World Book Inc. uses search engines to provide content to customers. The Chicago-based encyclopedia publisher uses Endeca's search engine to improve customer service. Since the company is competing with free information services on the Web, it must provide a significantly better customer experience, says Chief Technology Officer Tim Hardy.

"Attracting and retaining subscribers requires that we offer an experience that helps users quickly and easily find desirable information while showcasing the breadth of quality content available," says Hardy. "High-failure search rates, slow performance and an inability to showcase the different types of available content with a homegrown solution were hurting our ability to scale the business and attract new subscribers."

It was also killing IT productivity. The staff spent 80% of its time on search maintenance and 20% on improvements.

World Book uses Endeca on a cluster of Sun Solaris servers to access content in 10 databases, including encyclopedia articles, images, maps and dictionaries, and then present that content to clients. It performs the indexing off-line and then pushes it to the production environment at least once a week. Hardy says that using Endeca has increased the search speed by a factor of eight to 10 while providing richer results.

"Content spotlighting showcases relevant results for all types of content in a single view," he says. "For example, a search for 'Iraq' returns encyclopedia articles on Iraq, plus maps of the country and region, recent photos, special reports on the war in Iraq and its aftermath, and audio files of President Bush sending troops to Iraq."

The new search engine has contributed to a 20% increase in sales, as well as a 30% to 40% reduction in technical support calls, says Hardy.

Factiva, a New York-based joint venture of Reuters Group PLC and Dow Jones & Co., uses FAST to analyze 5 million news items per month from 10,000 sources and feed that information to 1.8 million paying business subscribers. Factiva uses a four-step automated and manual process to ensure that everything is correctly categorized.

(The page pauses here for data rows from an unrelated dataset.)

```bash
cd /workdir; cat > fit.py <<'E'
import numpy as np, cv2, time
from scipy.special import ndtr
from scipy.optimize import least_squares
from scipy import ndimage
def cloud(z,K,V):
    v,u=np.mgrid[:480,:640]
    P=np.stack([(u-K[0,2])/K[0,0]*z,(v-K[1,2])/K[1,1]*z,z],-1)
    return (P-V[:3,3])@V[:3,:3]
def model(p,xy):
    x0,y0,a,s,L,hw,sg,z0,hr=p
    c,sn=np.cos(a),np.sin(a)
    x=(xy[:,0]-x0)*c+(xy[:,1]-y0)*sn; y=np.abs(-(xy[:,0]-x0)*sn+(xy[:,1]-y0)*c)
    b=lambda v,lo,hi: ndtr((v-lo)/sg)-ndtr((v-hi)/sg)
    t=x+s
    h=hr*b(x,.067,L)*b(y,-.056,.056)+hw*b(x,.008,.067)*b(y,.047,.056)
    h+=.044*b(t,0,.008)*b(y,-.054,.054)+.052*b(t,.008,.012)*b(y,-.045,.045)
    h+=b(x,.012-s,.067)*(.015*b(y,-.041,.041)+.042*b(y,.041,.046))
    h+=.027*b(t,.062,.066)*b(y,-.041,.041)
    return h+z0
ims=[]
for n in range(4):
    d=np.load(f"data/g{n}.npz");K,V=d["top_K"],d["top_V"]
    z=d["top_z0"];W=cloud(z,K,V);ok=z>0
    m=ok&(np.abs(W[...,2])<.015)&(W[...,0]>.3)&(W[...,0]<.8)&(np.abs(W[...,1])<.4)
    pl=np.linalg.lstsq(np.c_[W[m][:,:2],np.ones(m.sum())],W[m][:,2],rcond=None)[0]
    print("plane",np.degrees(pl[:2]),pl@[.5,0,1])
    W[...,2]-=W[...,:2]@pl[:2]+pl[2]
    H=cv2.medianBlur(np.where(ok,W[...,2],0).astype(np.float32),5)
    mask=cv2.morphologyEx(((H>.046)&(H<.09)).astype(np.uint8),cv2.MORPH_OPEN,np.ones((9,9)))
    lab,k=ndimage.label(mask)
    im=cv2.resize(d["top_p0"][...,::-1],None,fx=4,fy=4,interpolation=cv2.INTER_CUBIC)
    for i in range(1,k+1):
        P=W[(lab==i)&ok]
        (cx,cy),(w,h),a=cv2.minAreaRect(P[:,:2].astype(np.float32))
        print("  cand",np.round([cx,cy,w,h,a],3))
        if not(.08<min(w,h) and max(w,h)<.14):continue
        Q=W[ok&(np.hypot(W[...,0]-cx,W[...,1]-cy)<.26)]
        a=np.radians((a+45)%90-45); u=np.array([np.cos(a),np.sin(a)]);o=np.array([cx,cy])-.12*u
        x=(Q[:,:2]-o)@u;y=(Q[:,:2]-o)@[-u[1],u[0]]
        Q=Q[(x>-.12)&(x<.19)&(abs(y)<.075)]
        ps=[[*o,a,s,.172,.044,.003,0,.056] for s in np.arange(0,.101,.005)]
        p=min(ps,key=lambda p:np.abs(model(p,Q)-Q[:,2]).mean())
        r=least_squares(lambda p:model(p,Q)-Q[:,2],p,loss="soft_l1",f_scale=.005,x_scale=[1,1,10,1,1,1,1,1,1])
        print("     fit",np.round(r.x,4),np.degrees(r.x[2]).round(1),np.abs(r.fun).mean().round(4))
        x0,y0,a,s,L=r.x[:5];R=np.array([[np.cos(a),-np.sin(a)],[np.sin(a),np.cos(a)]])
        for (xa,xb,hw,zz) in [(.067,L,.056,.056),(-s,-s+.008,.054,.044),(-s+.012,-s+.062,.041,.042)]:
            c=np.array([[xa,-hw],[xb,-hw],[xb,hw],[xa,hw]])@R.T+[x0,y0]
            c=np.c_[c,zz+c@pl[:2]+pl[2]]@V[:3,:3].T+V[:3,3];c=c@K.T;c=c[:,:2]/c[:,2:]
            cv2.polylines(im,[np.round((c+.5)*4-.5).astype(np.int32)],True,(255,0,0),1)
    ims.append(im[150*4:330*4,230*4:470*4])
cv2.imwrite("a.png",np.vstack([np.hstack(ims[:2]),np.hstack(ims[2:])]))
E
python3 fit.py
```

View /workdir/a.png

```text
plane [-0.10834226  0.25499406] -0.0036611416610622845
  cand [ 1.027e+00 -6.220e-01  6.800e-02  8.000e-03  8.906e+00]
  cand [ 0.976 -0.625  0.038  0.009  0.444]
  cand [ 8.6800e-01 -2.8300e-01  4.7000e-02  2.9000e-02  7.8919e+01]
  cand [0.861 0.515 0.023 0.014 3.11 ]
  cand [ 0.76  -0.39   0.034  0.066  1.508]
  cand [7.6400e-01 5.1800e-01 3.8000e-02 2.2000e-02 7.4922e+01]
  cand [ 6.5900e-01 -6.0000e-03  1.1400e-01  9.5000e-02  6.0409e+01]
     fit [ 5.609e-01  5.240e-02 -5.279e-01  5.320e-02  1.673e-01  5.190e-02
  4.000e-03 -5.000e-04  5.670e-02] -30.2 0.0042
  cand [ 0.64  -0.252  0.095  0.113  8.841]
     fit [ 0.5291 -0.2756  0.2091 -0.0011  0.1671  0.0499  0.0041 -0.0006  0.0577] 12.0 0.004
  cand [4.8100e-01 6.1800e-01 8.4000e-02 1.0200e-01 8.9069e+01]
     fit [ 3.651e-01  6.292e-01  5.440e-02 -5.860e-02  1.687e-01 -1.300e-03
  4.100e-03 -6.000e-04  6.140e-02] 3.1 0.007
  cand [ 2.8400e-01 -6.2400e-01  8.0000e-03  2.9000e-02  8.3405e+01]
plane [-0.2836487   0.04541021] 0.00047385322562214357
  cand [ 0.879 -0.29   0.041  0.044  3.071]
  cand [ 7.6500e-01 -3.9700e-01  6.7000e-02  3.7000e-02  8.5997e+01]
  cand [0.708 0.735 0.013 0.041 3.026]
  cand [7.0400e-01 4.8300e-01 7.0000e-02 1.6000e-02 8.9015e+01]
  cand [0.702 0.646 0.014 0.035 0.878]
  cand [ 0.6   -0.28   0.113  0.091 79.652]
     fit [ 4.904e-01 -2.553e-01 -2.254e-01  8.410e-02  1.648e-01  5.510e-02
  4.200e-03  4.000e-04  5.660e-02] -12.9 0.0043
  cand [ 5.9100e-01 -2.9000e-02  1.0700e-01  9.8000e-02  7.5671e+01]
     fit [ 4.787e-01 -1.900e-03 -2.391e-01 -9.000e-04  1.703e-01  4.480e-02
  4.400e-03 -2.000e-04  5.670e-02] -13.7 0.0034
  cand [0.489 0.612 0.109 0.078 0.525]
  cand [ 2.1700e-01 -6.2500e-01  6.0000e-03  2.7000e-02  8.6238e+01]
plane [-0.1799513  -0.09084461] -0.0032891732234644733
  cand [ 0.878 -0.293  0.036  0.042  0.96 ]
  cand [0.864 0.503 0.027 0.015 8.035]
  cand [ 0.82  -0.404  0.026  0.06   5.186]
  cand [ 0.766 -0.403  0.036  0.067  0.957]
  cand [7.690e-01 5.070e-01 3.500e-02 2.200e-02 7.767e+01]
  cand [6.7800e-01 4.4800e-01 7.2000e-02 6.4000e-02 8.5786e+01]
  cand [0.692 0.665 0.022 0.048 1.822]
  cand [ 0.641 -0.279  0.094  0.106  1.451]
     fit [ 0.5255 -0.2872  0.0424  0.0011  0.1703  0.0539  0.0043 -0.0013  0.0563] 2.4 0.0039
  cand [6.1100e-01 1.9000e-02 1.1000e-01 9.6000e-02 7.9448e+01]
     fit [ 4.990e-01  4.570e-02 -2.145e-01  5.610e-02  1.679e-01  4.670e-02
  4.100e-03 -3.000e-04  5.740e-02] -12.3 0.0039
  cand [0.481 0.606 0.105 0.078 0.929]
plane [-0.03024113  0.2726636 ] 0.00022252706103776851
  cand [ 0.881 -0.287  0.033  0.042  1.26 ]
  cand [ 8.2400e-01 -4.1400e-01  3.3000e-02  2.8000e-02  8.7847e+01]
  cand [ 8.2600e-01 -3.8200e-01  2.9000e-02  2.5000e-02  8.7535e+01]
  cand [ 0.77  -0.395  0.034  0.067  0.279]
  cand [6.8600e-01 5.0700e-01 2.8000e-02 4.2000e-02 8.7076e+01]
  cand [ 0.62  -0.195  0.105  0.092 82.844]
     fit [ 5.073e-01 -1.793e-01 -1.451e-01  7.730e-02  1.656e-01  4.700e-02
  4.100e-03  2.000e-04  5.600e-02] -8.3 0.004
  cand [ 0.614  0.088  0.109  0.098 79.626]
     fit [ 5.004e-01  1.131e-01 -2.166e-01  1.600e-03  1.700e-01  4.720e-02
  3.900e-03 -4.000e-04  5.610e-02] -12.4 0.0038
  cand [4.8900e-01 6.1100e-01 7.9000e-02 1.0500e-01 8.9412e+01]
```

Customers can receive the data either as an XML feed or a Web service for integration into their corporate intranets, or their CRM or competitive-intelligence systems.

"We work with the clients to integrate the content behind their firewall and build out their own intranet," says Clare Hart, president of the Dow Jones Enterprise Media Group. "FAST fit the profile for both the commercial product and the relationship we could have with out clients."

Spending on enterprise search is growing much faster than overall IT spending, according to Forrester's Brown. Nearly all major enterprise search vendors experienced a 65% to more than 100% growth rate last year, he says. The question is whether it will remain as a separate software category for long.

"Enterprise search is getting embedded in a lot of different solutions, like business intelligence, compliance, e-discovery, surveillance, security, fraud detection and quality management," Brown says. "There is a whole range of business-critical applications that go beyond just document retrieval, and search is playing an important role there."

Search vendors, therefore, may wind up becoming absorbed by larger companies. For example, Yahoo bought Inktomi in 2003, and Oracle Corp. bought TripleHop Technologies Inc. last year and plans to integrate that company's search functions into its database line.

"There are indicators that information access is moving toward absorption into applications," says Gartner's Knox. "This seems to be how Microsoft is heading with Vista and Office 12, and may be what the bigger players such as IBM and Oracle go for."

Robb is a Computerworld contributing writer in Los Angeles.